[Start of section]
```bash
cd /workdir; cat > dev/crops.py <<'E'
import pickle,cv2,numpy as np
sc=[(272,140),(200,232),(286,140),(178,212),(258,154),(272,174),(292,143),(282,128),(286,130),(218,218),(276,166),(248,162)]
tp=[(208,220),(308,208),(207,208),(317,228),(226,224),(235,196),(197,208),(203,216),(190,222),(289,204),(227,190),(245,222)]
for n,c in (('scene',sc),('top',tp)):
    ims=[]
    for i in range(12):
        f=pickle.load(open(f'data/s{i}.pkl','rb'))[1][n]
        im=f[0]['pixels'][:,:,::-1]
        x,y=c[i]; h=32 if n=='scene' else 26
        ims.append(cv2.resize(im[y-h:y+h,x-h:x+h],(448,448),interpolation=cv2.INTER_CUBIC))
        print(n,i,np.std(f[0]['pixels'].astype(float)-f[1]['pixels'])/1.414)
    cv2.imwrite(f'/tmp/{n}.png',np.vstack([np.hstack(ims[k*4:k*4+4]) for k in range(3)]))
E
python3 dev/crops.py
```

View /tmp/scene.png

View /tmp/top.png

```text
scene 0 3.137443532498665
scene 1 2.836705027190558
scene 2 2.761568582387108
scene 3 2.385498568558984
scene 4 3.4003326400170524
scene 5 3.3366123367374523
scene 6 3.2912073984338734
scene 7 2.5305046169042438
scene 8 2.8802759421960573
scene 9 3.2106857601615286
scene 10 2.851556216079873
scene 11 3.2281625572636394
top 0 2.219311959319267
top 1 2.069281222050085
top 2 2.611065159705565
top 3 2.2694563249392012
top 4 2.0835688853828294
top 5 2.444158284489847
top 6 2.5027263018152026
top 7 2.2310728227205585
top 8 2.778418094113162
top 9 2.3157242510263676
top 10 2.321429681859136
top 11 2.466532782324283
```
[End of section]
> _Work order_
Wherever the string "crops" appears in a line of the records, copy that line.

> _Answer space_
cd /workdir; cat > dev/crops.py <<'E'
python3 dev/crops.py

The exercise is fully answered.